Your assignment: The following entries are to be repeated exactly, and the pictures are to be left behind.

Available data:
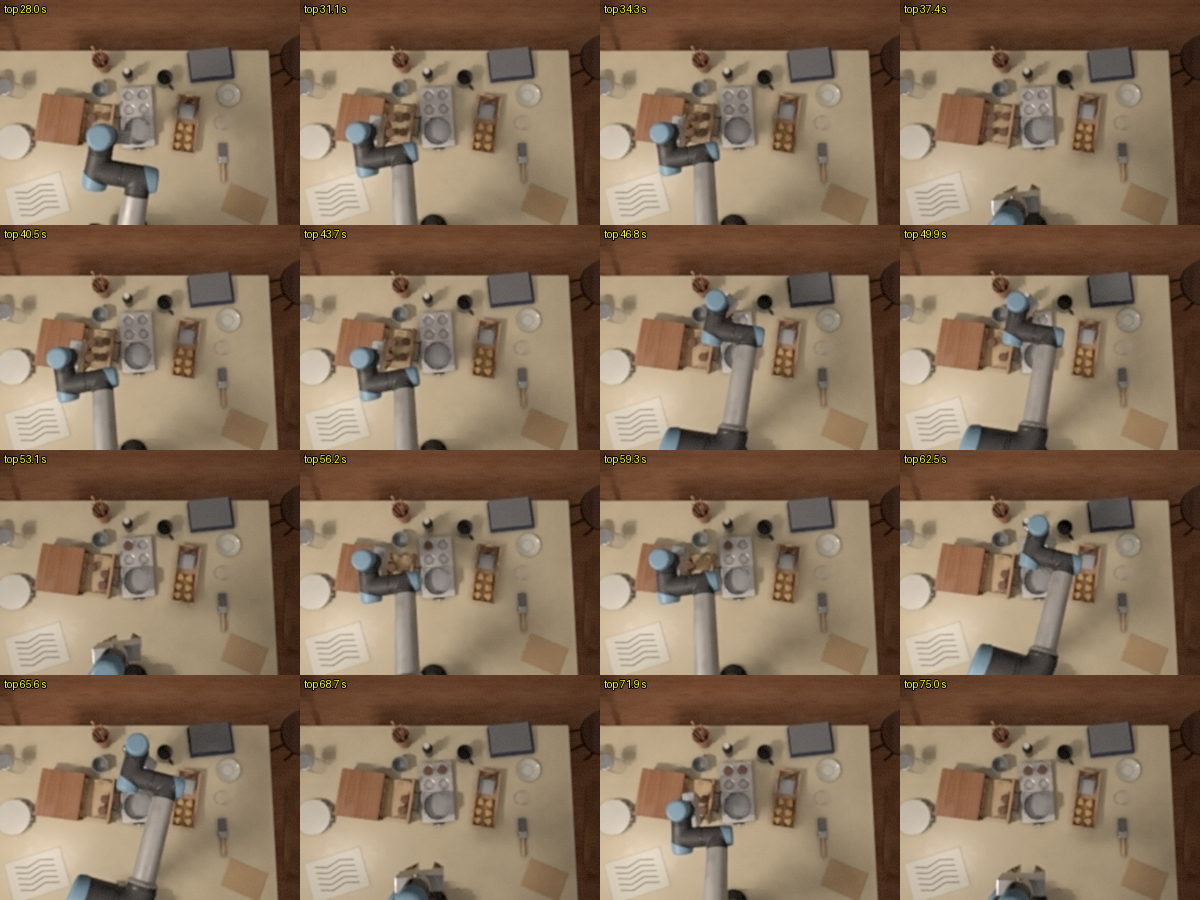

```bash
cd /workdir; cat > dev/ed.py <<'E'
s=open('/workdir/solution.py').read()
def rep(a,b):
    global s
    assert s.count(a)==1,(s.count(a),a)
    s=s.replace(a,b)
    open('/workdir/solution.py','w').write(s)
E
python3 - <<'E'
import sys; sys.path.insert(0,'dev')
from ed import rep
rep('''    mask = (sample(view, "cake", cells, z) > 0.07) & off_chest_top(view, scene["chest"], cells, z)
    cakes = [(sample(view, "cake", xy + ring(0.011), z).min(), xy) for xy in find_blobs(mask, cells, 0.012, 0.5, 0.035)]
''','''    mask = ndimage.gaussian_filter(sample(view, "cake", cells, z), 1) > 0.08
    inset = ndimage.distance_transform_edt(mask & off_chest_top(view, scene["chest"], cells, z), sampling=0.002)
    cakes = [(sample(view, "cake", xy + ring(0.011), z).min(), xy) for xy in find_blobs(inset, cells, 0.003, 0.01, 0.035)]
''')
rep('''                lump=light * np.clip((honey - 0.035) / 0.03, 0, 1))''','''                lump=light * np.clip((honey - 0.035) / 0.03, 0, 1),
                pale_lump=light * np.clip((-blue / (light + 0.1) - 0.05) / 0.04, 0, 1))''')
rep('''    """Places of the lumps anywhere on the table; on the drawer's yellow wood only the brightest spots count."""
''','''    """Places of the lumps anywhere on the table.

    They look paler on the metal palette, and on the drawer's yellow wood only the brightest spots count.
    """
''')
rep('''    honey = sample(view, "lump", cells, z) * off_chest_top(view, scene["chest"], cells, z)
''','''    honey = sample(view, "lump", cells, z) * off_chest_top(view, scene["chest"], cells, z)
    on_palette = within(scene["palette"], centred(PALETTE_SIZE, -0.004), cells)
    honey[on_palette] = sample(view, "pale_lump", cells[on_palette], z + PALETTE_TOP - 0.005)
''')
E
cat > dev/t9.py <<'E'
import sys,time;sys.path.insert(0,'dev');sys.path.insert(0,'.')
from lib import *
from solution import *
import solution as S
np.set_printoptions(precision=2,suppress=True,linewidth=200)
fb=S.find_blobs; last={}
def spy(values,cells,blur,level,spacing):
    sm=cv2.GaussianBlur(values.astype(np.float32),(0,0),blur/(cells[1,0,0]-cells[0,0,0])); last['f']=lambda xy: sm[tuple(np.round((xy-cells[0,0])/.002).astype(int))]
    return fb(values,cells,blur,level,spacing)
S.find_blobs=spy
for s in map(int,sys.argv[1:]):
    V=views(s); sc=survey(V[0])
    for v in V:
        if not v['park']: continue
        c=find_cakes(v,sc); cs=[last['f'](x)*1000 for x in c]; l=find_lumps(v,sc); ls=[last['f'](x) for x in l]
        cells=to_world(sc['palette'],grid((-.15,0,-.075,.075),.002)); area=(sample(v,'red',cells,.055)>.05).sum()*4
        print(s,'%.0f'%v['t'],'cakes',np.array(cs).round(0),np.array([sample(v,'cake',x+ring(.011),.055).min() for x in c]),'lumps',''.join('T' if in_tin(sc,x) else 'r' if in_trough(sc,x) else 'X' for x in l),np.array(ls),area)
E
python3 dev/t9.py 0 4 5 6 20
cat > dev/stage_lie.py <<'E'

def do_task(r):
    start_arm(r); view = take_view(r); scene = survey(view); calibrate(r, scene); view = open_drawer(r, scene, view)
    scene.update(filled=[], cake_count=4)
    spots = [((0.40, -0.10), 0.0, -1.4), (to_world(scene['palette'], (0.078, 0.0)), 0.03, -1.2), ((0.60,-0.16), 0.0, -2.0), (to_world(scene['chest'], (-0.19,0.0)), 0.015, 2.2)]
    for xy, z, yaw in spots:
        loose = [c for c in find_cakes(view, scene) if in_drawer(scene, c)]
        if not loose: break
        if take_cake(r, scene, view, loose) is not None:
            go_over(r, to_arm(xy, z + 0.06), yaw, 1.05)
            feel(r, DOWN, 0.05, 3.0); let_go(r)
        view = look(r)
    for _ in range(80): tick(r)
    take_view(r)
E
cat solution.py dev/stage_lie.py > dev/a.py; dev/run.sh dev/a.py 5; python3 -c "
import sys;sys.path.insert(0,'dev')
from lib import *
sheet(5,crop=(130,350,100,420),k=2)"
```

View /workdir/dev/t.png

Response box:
```bash
cd /workdir; cat > dev/ed.py <<'E'
s=open('/workdir/solution.py').read()
def rep(a,b):
    global s
    assert s.count(a)==1,(s.count(a),a)
    s=s.replace(a,b)
    open('/workdir/solution.py','w').write(s)
E
python3 - <<'E'
import sys; sys.path.insert(0,'dev')
from ed import rep
rep('''    mask = (sample(view, "cake", cells, z) > 0.07) & off_chest_top(view, scene["chest"], cells, z)
    cakes = [(sample(view, "cake", xy + ring(0.011), z).min(), xy) for xy in find_blobs(mask, cells, 0.012, 0.5, 0.035)]
''','''    mask = ndimage.gaussian_filter(sample(view, "cake", cells, z), 1) > 0.08
    inset = ndimage.distance_transform_edt(mask & off_chest_top(view, scene["chest"], cells, z), sampling=0.002)
    cakes = [(sample(view, "cake", xy + ring(0.011), z).min(), xy) for xy in find_blobs(inset, cells, 0.003, 0.01, 0.035)]
''')
rep('''                lump=light * np.clip((honey - 0.035) / 0.03, 0, 1))''','''                lump=light * np.clip((honey - 0.035) / 0.03, 0, 1),
                pale_lump=light * np.clip((-blue / (light + 0.1) - 0.05) / 0.04, 0, 1))''')
rep('''    """Places of the lumps anywhere on the table; on the drawer's yellow wood only the brightest spots count."""
''','''    """Places of the lumps anywhere on the table.

    They look paler on the metal palette, and on the drawer's yellow wood only the brightest spots count.
    """
''')
rep('''    honey = sample(view, "lump", cells, z) * off_chest_top(view, scene["chest"], cells, z)
''','''    honey = sample(view, "lump", cells, z) * off_chest_top(view, scene["chest"], cells, z)
    on_palette = within(scene["palette"], centred(PALETTE_SIZE, -0.004), cells)
    honey[on_palette] = sample(view, "pale_lump", cells[on_palette], z + PALETTE_TOP - 0.005)
''')
E
cat > dev/t9.py <<'E'
import sys,time;sys.path.insert(0,'dev');sys.path.insert(0,'.')
from lib import *
from solution import *
import solution as S
np.set_printoptions(precision=2,suppress=True,linewidth=200)
fb=S.find_blobs; last={}
def spy(values,cells,blur,level,spacing):
    sm=cv2.GaussianBlur(values.astype(np.float32),(0,0),blur/(cells[1,0,0]-cells[0,0,0])); last['f']=lambda xy: sm[tuple(np.round((xy-cells[0,0])/.002).astype(int))]
    return fb(values,cells,blur,level,spacing)
S.find_blobs=spy
for s in map(int,sys.argv[1:]):
    V=views(s); sc=survey(V[0])
    for v in V:
        if not v['park']: continue
        c=find_cakes(v,sc); cs=[last['f'](x)*1000 for x in c]; l=find_lumps(v,sc); ls=[last['f'](x) for x in l]
        cells=to_world(sc['palette'],grid((-.15,0,-.075,.075),.002)); area=(sample(v,'red',cells,.055)>.05).sum()*4
        print(s,'%.0f'%v['t'],'cakes',np.array(cs).round(0),np.array([sample(v,'cake',x+ring(.011),.055).min() for x in c]),'lumps',''.join('T' if in_tin(sc,x) else 'r' if in_trough(sc,x) else 'X' for x in l),np.array(ls),area)
E
python3 dev/t9.py 0 4 5 6 20
cat > dev/stage_lie.py <<'E'

def do_task(r):
    start_arm(r); view = take_view(r); scene = survey(view); calibrate(r, scene); view = open_drawer(r, scene, view)
    scene.update(filled=[], cake_count=4)
    spots = [((0.40, -0.10), 0.0, -1.4), (to_world(scene['palette'], (0.078, 0.0)), 0.03, -1.2), ((0.60,-0.16), 0.0, -2.0), (to_world(scene['chest'], (-0.19,0.0)), 0.015, 2.2)]
    for xy, z, yaw in spots:
        loose = [c for c in find_cakes(view, scene) if in_drawer(scene, c)]
        if not loose: break
        if take_cake(r, scene, view, loose) is not None:
            go_over(r, to_arm(xy, z + 0.06), yaw, 1.05)
            feel(r, DOWN, 0.05, 3.0); let_go(r)
        view = look(r)
    for _ in range(80): tick(r)
    take_view(r)
E
cat solution.py dev/stage_lie.py > dev/a.py; dev/run.sh dev/a.py 5; python3 -c "
import sys;sys.path.insert(0,'dev')
from lib import *
sheet(5,crop=(130,350,100,420),k=2)"
```

View /workdir/dev/t.png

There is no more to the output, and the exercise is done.